Japan has decided to require listed companies to disclose in their annual securities reports the ratio of women in management positions, in a bid to increase female leaders in the country's male-dominated corporate world.

The Financial Services Agency's move to oblige about 4,000 firms, mostly listed, comes as investors are paying more attention to how women are promoted and help their companies perform better.

The agency aims to make the disclosure mandatory possibly in fiscal 2023, starting in April next year, through a Cabinet Office ordinance revision.

Pedestrians cross a street in Tokyo's Marunouchi business district on Jan. 11, 2019. (Kyodo) ==Kyodo

Under the Japanese financial watchdog's plan, the listed companies must now also disclose details such as the average pay by gender and the ratio of male workers who took child care leave.

Currently, the securities reports require stating information such as the number of employees and their average age. Under law, companies are penalized for making any false statements.

The plan was presented in late March to a working group of an agency panel tasked to improve information disclosure to investors.

Japan has lagged behind other major economies in achieving gender equality in management-level posts. It ranked 120th among 156 countries in the overall gender gap rankings in 2021, and 117th in economic participation and opportunity, according to the World Economic Forum, a Swiss-based think tank.

File photo taken in April 2017 shows the building that houses the Financial Services Agency in Tokyo. (Kyodo)  

Data from the Ministry of Internal Affairs and Communications showed that the female manager ratio in Japan stood at 13.2 percent in 2021, below the 30 to 40 percent seen in the United States and European countries.

The government has failed to meet a goal in 2003 of filling around 30 percent of leadership positions in Japan with women by 2020.

In a policy review in 2020, the government pushed back the date to "as soon as possible within the 2020s."

Gender wage gap has also been an issue of concern, with labor experts attributing this to women working fewer years in continuous employment than men as well as a small number of women in management positions tied with higher salary.

Women working full-time earned 251,800 yen in monthly salary on average, which is 74.3 percent of the 338,800 yen by men in 2020, according to the Ministry of Health, Labor and Welfare.

Japanese companies had been obliged to disclose the salaries for women and men, but this was struck off from the year through March 1999 to simplify the securities reports.

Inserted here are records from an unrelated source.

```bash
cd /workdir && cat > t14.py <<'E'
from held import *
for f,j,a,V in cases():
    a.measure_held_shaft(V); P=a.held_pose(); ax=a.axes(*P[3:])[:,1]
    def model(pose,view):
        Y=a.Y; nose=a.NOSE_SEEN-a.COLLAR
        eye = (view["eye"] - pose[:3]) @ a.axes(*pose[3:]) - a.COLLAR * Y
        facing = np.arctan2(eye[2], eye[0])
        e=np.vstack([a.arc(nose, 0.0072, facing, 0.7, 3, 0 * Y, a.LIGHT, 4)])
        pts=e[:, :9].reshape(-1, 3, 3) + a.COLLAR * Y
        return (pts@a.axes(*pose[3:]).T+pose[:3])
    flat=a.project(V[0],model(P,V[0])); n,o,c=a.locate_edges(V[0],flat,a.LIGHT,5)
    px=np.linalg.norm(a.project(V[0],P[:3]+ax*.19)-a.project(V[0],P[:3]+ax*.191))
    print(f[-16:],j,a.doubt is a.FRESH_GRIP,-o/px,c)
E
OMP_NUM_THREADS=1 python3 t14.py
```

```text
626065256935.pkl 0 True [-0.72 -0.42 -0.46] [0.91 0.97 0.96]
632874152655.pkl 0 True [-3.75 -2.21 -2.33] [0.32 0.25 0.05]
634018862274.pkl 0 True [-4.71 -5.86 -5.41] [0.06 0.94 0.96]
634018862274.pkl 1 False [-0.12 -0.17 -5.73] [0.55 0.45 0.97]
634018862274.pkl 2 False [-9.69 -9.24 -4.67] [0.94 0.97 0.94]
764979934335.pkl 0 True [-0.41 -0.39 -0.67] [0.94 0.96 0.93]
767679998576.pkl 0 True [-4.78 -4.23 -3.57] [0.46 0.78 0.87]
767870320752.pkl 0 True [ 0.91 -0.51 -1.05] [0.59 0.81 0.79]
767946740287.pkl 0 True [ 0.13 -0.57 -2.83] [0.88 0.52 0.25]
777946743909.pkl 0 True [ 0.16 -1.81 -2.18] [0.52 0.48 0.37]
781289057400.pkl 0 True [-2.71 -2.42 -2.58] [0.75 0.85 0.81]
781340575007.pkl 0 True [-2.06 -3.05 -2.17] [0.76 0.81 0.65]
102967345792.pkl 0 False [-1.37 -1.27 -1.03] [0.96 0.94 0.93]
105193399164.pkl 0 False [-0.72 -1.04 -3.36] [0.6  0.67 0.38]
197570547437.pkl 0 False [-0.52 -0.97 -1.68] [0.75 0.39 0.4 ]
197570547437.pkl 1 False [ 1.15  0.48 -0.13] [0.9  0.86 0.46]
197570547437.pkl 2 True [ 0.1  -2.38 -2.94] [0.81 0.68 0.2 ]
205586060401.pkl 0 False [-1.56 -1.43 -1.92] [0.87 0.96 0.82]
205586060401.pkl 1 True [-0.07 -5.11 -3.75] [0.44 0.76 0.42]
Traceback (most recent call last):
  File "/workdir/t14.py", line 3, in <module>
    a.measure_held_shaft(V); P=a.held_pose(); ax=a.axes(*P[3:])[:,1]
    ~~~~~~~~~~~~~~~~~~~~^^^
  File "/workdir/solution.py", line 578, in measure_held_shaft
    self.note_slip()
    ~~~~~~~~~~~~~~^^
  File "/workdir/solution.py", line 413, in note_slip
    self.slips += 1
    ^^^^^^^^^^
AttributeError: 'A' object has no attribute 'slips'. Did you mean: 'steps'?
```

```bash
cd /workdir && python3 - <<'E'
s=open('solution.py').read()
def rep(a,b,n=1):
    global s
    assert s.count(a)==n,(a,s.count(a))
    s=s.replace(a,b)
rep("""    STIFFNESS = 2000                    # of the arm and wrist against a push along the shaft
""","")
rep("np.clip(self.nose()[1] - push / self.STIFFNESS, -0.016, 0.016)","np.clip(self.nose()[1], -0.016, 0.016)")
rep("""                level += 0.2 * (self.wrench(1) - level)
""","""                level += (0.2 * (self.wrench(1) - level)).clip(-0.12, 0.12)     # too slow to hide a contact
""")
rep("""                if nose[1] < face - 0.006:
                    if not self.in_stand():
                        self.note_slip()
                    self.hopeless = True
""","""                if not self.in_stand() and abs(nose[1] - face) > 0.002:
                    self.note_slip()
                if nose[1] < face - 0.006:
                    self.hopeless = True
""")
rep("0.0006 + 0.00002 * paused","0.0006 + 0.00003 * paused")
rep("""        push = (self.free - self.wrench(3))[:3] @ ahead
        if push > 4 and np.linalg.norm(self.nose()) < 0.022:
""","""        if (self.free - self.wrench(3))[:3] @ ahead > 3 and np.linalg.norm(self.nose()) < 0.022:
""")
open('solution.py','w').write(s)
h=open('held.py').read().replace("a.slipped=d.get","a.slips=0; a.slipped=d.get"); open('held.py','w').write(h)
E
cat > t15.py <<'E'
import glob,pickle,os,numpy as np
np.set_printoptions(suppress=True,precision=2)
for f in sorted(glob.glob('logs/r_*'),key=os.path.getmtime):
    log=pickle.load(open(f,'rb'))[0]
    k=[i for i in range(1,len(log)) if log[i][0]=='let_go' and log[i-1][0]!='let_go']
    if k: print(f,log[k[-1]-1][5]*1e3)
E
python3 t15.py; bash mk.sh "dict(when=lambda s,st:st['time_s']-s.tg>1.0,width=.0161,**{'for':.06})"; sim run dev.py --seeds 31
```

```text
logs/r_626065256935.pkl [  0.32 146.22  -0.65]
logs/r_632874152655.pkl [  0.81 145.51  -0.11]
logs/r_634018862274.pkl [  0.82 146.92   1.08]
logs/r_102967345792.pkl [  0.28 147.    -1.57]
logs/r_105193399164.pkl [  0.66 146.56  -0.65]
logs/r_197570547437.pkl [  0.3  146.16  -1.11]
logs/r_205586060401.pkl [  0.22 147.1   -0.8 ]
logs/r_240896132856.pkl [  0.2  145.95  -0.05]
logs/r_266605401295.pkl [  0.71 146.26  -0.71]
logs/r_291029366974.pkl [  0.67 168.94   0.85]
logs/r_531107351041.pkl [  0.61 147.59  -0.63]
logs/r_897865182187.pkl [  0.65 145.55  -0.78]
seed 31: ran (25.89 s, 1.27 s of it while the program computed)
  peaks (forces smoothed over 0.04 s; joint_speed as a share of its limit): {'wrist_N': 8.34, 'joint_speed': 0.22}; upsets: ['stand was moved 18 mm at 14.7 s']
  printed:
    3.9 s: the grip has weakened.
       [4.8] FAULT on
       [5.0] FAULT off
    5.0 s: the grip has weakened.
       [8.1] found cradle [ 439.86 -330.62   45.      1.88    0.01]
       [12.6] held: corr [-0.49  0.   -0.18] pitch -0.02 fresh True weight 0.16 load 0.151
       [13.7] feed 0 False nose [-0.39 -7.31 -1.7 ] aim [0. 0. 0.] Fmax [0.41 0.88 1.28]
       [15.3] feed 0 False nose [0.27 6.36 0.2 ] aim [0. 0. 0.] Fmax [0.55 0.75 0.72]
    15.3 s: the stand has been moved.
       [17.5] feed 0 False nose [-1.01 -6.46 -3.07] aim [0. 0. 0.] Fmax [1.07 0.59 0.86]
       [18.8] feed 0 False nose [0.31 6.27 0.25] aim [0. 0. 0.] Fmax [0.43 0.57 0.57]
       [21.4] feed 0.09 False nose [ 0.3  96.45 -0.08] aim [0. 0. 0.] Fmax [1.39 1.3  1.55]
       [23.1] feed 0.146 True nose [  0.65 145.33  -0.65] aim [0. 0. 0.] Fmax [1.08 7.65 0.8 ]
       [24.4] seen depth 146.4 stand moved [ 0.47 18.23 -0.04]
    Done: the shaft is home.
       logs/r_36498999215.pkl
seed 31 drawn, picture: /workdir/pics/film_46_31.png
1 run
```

But the entries of salaries of women and men will once again be required, as this has become one of the barometers for investors in assessing corporate value. The FSA has said research showed a company tends to perform better when it has a higher female manager ratio.

Britain and Germany seek the disclosure of the female manager ratio and set goals for it.

Businesses have also become more proactive in putting women in executive or managerial positions.

According to Waris Co., an employment agency matching companies with candidates for female executives, the number of companies who want to have their first female board member has increased from two years ago.

"With the reorganization of the Tokyo stock market, companies are trying to make themselves more attractive to investors," said Miwa Tanaka, co-CEO of Waris.

On April 4, the Tokyo bourse was reorganized from its four sections into three trading segments -- Prime, Standard and Growth markets -- to lure more foreign investment through stricter listing standards and corporate governance.

The bourse operator has urged the top-tier Prime Market listed companies to improve corporate governance such as by having outside directors make up one-third of board members and enhancing transparency by offering information to investors in English.